Si tratta di una combinazione di anticorpi monoclonali (tixagevimab e cilgavimab) che ha già dimostrato di funzionare come profilassi pre-infezione da Sars-CoV-2. Il nome del farmaco è Evusheld, si somministra tramite due semplici iniezioni intramuscolari ed è un trattamento che può essere somministrato anche presso le strutture dell'Azienda USL Toscana nord ovest.
E’ indicato per i pazienti che non hanno sviluppato una reazione anticorpale efficace dalla vaccinazione Covid classica e che sono in terapia con farmaci fortemente immunosoppressivi o che hanno effettuato un trapianto di midollo.
In questi casi i dati della letteratura scientifica mostrano che Evusheld ha la capacità di prevenire l'infezione quasi nell'80% dei soggetti e che è efficace anche nei confronti delle varianti attualmente circolanti, quali Omicron, mentre i suoi effetti positivi durano circa sei mesi.
“Si tratta – spiega Enrico Capochiani, direttore dell'unità operativa complessa Ematologia dell'Azienda USL Toscana Nord Ovest - di pazienti iperselezionati, con fattori di rischio molto elevati, per i quali l’eventuale infezione Covid rischia di trasformarsi in una complicazione grave e talora, purtroppo, non risolvibile”.
“In questi casi - prosegue Capochiani – rischiamo di veder vanificati i risultati spesso positivi che i nostri pazienti ottengono nella cura di alcune importanti malattie ematologiche.
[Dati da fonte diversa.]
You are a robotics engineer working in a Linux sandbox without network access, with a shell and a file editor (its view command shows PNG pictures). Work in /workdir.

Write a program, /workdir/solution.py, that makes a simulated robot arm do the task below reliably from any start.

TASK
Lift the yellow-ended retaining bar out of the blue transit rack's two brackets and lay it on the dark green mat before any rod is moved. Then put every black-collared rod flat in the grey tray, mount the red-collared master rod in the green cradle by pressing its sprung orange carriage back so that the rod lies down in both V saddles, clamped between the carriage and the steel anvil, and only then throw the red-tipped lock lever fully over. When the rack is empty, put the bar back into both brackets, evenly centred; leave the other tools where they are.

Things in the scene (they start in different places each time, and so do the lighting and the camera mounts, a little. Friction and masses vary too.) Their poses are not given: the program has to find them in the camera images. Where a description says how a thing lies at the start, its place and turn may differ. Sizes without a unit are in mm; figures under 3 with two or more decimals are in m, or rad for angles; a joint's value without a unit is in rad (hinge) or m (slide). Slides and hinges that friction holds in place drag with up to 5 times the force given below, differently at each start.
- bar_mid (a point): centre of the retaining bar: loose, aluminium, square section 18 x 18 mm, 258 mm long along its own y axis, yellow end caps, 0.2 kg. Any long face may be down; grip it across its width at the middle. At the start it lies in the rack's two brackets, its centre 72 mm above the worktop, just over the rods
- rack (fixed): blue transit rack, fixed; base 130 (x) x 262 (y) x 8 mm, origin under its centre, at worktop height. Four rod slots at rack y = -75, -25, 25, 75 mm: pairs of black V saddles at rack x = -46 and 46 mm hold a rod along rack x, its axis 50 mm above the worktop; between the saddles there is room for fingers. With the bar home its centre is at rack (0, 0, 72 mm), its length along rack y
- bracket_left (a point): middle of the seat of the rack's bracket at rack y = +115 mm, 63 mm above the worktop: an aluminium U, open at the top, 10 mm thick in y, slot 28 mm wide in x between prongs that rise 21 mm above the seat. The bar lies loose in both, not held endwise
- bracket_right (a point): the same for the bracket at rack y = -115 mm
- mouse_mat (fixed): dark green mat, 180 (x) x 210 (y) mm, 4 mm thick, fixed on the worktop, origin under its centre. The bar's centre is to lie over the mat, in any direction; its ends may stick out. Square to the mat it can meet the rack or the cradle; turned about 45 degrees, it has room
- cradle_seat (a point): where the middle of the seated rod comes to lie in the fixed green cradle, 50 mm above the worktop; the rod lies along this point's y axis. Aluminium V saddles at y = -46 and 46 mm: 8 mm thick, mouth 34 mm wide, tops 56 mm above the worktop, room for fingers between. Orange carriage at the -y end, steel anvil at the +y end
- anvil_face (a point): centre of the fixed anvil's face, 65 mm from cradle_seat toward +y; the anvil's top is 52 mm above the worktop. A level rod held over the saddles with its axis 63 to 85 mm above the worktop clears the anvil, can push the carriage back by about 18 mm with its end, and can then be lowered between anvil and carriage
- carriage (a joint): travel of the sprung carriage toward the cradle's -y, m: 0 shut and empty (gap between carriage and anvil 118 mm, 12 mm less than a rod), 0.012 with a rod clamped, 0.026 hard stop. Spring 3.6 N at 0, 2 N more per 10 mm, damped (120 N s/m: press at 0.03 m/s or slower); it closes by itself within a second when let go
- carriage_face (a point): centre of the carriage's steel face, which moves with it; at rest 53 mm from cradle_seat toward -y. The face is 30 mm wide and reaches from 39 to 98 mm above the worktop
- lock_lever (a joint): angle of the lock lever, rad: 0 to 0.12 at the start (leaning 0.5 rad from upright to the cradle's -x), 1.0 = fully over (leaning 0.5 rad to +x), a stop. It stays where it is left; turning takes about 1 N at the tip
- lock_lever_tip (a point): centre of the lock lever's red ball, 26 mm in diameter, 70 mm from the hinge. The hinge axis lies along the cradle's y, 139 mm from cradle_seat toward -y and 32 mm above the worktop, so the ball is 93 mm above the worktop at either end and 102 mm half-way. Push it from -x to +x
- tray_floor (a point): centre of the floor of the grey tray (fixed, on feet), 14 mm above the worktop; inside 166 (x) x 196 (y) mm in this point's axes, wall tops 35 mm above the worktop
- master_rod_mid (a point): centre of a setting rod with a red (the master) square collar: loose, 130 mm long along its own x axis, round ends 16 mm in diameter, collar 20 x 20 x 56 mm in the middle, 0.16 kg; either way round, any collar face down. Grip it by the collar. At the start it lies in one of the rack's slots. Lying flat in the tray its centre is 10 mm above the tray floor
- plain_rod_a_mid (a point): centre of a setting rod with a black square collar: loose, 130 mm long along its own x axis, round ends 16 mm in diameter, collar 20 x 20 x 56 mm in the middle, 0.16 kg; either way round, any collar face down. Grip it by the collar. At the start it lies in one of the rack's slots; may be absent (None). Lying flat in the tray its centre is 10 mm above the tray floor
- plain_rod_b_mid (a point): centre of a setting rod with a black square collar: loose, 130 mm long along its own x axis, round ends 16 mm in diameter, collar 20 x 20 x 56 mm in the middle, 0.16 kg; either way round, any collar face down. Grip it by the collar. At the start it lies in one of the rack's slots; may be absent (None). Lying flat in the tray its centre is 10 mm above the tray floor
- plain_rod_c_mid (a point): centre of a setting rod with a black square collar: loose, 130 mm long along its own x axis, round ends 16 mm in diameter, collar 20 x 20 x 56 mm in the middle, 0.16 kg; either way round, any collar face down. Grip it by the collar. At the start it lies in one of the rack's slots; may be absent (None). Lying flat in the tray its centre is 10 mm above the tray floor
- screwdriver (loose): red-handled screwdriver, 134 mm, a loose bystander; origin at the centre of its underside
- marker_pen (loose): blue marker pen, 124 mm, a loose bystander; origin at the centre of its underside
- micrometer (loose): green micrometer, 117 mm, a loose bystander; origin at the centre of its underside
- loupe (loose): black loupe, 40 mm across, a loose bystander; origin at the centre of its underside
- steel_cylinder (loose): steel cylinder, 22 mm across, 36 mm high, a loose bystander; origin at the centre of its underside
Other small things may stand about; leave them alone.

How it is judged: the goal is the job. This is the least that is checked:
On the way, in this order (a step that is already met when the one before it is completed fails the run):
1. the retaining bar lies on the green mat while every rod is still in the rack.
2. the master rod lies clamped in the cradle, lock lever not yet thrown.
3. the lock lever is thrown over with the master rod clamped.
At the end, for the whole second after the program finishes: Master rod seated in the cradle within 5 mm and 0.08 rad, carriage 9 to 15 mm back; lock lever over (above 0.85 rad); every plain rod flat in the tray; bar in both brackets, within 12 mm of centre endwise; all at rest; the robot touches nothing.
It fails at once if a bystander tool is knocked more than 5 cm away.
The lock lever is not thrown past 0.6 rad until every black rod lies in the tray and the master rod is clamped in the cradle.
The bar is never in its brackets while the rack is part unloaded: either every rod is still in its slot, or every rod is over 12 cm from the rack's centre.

Il Covid in questi pazienti è sempre stato un grande fattore di rischio e lo è ancora anche nelle sue attuali varianti, che per questi malati tutto è tranne che un raffreddore. Questa terapia verrà gestita in accordo con i colleghi delle strutture di Malattie infettive, in modo da garantire i criteri di selezione e appropriatezza che il Ministero richiede. Aver ricevuto dalla Regione Toscana l’autorizzazione al suo utilizzo è il riconoscimento del ruolo che gli ematologi hanno avuto durante tutto il periodo di pandemia e ci consentirà di poter utilizzare un fondamentale strumento a tutela dei nostri pazienti più fragili. Ed è al tempo stesso il riconoscimento del ruolo innovativo svolto dalla nostra Azienda sanitaria”.
“Anche se siamo di fronte ad un quadro sanitario meno drammatico di quello che abbiamo attraversato negli ultimi due anni, il Covid resta un grande nemico, la cui pericolosità si conserva e si mantiene proprio in quei casi, dove altre patologie importanti sono presenti. Avere la disponibilità di un nuovo farmaco anche per queste persone a rischio, ci consentirà di poter proseguire le nostre terapie con un livello di sicurezza elevato”.